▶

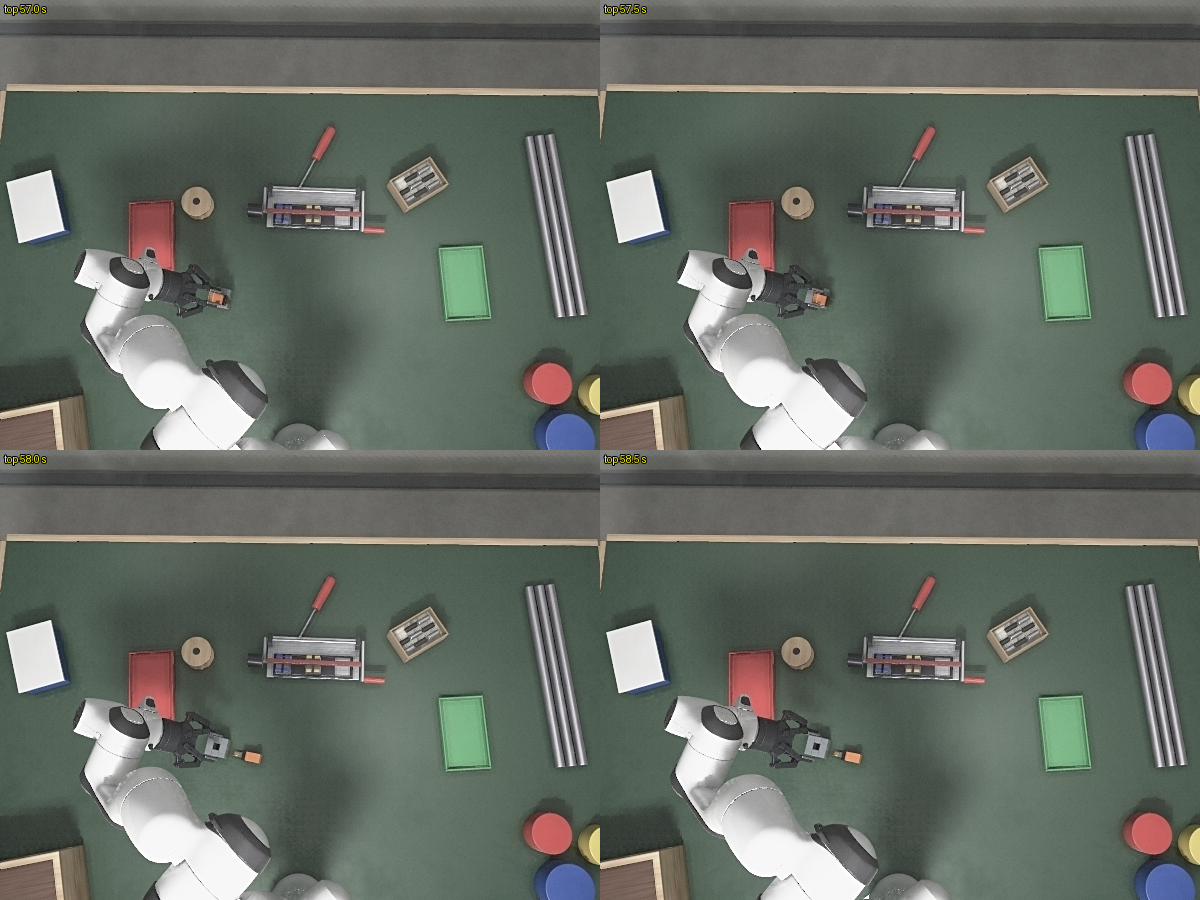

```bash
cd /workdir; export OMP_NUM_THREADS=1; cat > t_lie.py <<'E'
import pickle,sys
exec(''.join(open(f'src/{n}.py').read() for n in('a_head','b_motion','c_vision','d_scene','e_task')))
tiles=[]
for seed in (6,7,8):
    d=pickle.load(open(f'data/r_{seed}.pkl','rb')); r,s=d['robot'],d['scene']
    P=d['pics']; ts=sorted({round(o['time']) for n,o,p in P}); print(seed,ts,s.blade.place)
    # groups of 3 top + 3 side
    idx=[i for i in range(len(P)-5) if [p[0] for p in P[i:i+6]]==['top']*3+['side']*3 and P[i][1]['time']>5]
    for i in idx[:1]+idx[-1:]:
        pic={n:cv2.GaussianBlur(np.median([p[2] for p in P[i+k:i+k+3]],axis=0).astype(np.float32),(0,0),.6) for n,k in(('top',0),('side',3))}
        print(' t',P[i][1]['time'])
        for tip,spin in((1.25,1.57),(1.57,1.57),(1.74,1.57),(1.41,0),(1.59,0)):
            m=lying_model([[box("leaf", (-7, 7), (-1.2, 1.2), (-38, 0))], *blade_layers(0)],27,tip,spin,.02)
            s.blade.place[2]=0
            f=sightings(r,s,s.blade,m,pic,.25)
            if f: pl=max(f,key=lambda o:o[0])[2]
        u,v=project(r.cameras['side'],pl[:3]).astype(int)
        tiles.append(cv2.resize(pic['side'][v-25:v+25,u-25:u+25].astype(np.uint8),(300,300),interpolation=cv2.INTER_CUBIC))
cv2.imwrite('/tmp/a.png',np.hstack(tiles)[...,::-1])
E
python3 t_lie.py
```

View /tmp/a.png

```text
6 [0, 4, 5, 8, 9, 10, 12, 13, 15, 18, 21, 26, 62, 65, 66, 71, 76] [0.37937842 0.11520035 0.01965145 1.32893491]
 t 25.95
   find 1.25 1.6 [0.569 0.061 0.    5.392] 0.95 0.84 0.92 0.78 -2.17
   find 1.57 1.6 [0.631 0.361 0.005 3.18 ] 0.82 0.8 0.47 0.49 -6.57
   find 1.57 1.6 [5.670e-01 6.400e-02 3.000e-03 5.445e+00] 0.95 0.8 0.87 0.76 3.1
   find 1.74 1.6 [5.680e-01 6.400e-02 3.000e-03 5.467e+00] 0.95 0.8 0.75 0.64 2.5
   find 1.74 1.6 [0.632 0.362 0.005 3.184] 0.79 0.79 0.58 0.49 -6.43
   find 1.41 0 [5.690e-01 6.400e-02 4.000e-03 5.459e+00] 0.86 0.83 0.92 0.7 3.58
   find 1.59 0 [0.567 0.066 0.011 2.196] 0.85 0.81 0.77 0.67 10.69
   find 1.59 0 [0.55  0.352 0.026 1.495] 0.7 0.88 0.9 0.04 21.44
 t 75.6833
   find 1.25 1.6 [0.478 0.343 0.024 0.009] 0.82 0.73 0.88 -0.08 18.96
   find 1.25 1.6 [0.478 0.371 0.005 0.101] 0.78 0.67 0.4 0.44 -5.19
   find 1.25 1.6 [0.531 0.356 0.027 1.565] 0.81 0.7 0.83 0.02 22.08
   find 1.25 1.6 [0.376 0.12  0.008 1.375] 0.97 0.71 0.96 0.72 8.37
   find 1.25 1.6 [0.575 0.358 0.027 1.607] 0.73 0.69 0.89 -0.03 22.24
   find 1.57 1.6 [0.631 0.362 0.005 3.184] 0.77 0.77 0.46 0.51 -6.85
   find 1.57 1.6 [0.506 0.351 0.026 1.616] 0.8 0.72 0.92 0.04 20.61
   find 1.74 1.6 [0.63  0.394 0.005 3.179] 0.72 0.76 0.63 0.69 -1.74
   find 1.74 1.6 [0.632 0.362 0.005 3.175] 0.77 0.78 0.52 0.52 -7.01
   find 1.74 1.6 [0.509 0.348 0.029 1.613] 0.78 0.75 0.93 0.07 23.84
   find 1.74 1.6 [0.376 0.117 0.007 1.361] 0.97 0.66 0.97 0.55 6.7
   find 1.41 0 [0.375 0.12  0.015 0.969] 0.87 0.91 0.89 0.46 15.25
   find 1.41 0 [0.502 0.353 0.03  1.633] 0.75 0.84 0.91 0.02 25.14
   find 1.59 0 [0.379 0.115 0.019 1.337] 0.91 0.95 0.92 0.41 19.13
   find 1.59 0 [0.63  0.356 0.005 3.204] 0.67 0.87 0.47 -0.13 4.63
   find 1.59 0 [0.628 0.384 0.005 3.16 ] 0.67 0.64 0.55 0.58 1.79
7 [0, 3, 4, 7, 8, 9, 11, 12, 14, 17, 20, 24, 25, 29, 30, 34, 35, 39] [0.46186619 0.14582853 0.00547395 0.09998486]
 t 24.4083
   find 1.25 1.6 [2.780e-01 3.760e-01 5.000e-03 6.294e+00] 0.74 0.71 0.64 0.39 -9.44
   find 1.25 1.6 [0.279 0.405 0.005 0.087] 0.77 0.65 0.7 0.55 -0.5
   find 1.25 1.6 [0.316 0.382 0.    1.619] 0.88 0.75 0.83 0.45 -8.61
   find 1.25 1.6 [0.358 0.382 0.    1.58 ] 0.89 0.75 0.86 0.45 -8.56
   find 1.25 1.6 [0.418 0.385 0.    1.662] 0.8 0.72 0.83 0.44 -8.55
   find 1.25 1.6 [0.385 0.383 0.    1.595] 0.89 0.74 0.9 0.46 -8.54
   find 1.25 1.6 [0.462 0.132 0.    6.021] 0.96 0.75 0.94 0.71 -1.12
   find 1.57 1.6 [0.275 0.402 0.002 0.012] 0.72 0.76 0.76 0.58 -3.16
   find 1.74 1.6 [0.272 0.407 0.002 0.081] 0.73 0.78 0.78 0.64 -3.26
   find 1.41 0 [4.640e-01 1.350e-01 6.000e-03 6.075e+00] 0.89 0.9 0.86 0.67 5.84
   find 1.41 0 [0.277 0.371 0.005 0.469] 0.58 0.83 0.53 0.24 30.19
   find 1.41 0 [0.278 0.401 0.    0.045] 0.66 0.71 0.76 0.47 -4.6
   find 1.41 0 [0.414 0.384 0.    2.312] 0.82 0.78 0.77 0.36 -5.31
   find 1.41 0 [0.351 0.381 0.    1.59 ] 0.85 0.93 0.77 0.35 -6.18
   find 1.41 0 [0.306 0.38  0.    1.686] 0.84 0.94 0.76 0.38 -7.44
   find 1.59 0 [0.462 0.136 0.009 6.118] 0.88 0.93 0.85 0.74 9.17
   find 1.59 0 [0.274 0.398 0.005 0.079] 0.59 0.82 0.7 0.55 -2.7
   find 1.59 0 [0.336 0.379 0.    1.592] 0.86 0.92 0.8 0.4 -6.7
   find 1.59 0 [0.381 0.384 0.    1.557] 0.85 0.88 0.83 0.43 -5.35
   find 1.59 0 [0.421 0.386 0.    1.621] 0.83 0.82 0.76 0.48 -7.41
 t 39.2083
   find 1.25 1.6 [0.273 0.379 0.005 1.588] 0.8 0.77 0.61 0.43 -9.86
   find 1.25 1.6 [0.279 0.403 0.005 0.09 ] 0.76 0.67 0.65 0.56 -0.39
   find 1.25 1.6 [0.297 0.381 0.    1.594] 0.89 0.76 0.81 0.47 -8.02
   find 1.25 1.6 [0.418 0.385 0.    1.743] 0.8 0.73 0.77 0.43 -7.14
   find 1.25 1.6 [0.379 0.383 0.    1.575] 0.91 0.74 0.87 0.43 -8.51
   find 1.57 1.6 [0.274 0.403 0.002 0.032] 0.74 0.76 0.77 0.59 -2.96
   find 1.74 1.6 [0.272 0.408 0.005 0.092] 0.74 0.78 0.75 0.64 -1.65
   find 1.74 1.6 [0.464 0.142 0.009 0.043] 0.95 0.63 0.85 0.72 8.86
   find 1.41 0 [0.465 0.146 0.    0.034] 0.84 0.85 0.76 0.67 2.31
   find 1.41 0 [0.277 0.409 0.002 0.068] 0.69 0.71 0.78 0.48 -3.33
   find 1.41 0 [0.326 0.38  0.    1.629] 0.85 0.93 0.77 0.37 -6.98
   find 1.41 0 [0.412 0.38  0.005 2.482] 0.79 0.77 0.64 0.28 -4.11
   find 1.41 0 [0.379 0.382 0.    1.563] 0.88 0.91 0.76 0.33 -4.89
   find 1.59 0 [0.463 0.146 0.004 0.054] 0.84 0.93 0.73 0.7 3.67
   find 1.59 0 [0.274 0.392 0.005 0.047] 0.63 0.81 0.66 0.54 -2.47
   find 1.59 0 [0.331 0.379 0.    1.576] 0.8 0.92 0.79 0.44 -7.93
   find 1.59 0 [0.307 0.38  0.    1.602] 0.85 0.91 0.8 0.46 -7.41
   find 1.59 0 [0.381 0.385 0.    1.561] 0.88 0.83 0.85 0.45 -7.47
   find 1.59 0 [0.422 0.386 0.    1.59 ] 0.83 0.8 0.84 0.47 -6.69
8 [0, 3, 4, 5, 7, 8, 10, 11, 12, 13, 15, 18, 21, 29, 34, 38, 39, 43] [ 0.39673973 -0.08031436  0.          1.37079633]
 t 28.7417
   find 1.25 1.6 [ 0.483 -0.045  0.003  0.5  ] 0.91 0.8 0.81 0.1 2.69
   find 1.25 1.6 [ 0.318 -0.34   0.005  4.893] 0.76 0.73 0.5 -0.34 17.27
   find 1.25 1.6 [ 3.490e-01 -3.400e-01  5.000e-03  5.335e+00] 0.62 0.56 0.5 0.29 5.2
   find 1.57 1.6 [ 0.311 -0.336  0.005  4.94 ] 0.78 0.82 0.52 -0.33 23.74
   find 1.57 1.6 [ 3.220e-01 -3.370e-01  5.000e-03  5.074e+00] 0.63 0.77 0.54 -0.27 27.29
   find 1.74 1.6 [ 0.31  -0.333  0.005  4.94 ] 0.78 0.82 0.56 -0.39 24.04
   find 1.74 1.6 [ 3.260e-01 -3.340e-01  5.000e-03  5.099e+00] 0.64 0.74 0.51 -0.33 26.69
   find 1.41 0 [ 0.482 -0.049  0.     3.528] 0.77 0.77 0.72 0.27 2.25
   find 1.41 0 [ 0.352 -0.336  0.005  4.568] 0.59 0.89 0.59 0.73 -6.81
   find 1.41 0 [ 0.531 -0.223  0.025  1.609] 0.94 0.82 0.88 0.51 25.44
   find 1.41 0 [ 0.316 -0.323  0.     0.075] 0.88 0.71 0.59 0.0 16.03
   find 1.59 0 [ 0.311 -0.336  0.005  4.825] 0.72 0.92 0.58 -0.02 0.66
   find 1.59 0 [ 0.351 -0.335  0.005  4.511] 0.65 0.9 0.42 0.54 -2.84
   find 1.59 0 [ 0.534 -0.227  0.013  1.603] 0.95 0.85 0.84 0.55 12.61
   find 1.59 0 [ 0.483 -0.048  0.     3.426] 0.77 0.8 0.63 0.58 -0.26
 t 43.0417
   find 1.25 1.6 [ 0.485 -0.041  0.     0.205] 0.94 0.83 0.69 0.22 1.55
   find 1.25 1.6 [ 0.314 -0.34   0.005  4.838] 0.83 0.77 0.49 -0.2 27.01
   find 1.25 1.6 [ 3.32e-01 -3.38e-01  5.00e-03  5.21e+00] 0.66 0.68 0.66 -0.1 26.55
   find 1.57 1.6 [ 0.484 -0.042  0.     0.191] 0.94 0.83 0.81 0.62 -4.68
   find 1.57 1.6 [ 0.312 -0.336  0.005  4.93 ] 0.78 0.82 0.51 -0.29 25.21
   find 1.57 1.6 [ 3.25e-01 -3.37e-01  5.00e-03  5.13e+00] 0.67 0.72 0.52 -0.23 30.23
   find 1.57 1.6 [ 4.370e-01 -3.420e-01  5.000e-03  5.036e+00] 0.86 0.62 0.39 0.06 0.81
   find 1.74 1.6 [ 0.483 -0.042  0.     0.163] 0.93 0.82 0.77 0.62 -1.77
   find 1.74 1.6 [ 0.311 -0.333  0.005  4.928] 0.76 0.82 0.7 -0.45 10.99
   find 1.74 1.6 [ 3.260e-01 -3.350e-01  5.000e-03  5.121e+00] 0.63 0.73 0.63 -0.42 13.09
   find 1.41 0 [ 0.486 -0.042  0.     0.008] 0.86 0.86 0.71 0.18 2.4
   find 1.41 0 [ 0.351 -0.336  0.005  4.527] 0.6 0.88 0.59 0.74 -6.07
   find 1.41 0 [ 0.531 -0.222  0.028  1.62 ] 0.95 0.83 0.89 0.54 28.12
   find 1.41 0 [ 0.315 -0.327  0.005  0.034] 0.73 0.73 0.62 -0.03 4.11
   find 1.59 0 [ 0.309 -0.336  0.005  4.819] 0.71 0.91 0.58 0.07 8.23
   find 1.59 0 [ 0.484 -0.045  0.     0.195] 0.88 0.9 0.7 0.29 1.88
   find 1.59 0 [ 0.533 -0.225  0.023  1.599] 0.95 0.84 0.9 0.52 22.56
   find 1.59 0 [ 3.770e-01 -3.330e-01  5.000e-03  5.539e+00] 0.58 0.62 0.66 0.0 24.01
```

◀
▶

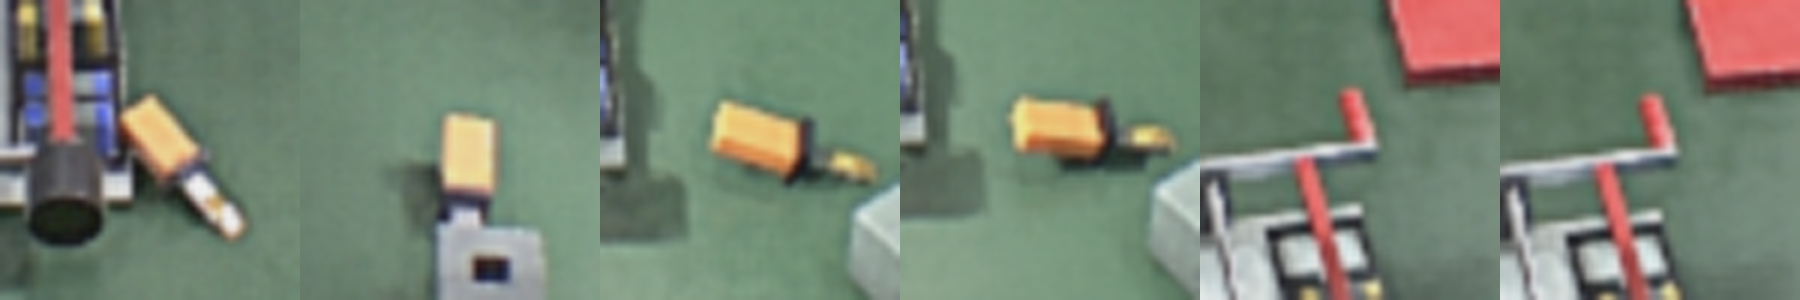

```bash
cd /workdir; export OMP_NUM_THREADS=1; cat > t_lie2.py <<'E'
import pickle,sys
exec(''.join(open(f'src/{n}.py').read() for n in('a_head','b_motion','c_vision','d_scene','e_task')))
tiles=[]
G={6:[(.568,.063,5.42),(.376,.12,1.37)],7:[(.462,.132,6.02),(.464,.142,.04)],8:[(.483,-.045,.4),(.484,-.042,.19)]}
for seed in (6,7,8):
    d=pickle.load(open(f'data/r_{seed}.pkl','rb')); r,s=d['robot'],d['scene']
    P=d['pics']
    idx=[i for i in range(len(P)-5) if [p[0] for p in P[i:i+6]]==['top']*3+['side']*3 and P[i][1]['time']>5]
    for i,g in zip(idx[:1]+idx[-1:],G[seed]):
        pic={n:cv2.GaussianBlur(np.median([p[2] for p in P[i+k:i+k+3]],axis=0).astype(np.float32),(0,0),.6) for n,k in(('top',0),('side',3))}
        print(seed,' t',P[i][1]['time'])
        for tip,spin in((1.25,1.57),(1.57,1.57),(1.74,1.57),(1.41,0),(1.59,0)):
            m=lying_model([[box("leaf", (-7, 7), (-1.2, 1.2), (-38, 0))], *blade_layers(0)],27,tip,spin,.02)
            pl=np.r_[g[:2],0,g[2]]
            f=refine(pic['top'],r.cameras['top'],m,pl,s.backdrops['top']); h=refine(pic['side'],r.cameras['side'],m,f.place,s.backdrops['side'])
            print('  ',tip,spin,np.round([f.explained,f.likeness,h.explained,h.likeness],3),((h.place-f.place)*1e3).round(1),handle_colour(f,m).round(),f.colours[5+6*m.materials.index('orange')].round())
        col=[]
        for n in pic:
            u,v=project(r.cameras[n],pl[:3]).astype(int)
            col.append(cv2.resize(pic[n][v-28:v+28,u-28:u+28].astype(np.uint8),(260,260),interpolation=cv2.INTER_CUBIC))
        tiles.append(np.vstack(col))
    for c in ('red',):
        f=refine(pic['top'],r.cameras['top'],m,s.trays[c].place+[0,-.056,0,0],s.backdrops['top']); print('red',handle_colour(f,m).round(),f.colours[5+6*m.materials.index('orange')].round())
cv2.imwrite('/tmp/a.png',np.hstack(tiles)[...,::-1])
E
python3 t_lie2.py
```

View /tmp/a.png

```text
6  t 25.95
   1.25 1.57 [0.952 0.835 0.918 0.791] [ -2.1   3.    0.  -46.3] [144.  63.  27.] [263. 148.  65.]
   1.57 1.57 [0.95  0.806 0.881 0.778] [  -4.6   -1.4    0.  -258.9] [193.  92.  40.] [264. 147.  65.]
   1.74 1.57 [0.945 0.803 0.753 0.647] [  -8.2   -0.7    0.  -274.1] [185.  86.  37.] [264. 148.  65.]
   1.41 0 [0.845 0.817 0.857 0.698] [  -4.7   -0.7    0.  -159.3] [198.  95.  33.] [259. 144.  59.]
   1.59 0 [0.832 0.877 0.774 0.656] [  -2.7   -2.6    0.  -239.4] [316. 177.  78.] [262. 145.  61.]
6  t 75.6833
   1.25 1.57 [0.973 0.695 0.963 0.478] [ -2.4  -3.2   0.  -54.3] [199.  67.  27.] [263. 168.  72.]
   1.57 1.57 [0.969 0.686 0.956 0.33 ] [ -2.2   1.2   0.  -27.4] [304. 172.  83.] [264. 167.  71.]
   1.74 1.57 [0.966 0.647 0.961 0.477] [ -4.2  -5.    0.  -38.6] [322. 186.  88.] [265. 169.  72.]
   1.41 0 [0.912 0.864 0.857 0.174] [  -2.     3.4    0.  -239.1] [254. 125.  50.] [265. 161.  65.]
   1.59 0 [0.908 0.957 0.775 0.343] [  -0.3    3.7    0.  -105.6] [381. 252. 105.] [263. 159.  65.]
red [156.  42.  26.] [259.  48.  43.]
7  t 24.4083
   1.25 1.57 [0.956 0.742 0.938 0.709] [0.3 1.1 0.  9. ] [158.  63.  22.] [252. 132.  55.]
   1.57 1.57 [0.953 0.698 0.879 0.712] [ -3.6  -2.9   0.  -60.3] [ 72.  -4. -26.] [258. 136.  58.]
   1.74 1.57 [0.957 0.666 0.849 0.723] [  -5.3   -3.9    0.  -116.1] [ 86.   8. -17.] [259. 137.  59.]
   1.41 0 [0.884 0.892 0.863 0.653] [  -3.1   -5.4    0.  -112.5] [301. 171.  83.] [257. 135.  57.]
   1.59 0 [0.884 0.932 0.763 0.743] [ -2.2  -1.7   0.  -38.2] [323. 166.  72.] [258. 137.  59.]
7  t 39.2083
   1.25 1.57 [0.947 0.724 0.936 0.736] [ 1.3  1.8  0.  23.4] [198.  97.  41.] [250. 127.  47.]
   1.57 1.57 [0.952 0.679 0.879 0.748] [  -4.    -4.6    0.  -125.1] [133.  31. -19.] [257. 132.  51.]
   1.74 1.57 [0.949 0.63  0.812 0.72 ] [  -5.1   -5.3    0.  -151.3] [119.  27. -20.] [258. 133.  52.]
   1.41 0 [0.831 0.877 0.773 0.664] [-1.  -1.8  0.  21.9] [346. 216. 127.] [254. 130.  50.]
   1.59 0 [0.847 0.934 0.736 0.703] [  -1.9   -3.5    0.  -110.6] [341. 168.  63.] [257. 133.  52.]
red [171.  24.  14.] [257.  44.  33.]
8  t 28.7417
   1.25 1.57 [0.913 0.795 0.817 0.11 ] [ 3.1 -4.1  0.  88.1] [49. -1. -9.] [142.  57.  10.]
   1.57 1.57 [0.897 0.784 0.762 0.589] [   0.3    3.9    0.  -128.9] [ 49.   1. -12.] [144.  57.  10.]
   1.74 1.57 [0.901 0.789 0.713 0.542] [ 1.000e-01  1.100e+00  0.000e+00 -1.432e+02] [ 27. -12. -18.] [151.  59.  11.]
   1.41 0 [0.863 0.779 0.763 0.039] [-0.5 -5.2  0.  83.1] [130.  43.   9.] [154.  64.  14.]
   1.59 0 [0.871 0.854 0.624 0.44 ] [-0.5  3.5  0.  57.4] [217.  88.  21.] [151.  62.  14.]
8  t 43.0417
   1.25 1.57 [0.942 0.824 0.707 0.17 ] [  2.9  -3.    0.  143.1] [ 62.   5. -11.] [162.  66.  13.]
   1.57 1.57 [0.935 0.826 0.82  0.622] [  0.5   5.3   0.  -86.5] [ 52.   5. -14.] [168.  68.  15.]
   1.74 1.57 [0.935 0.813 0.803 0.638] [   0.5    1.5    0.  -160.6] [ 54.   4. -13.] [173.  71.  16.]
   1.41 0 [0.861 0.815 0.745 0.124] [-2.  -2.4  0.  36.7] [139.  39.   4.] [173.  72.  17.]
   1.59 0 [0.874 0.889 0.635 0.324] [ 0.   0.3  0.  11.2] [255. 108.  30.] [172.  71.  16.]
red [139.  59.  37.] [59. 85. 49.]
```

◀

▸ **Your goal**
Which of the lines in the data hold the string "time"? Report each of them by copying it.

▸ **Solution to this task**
    P=d['pics']; ts=sorted({round(o['time']) for n,o,p in P}); print(seed,ts,s.blade.place)
    idx=[i for i in range(len(P)-5) if [p[0] for p in P[i:i+6]]==['top']*3+['side']*3 and P[i][1]['time']>5]
        print(' t',P[i][1]['time'])
    idx=[i for i in range(len(P)-5) if [p[0] for p in P[i:i+6]]==['top']*3+['side']*3 and P[i][1]['time']>5]
        print(seed,' t',P[i][1]['time'])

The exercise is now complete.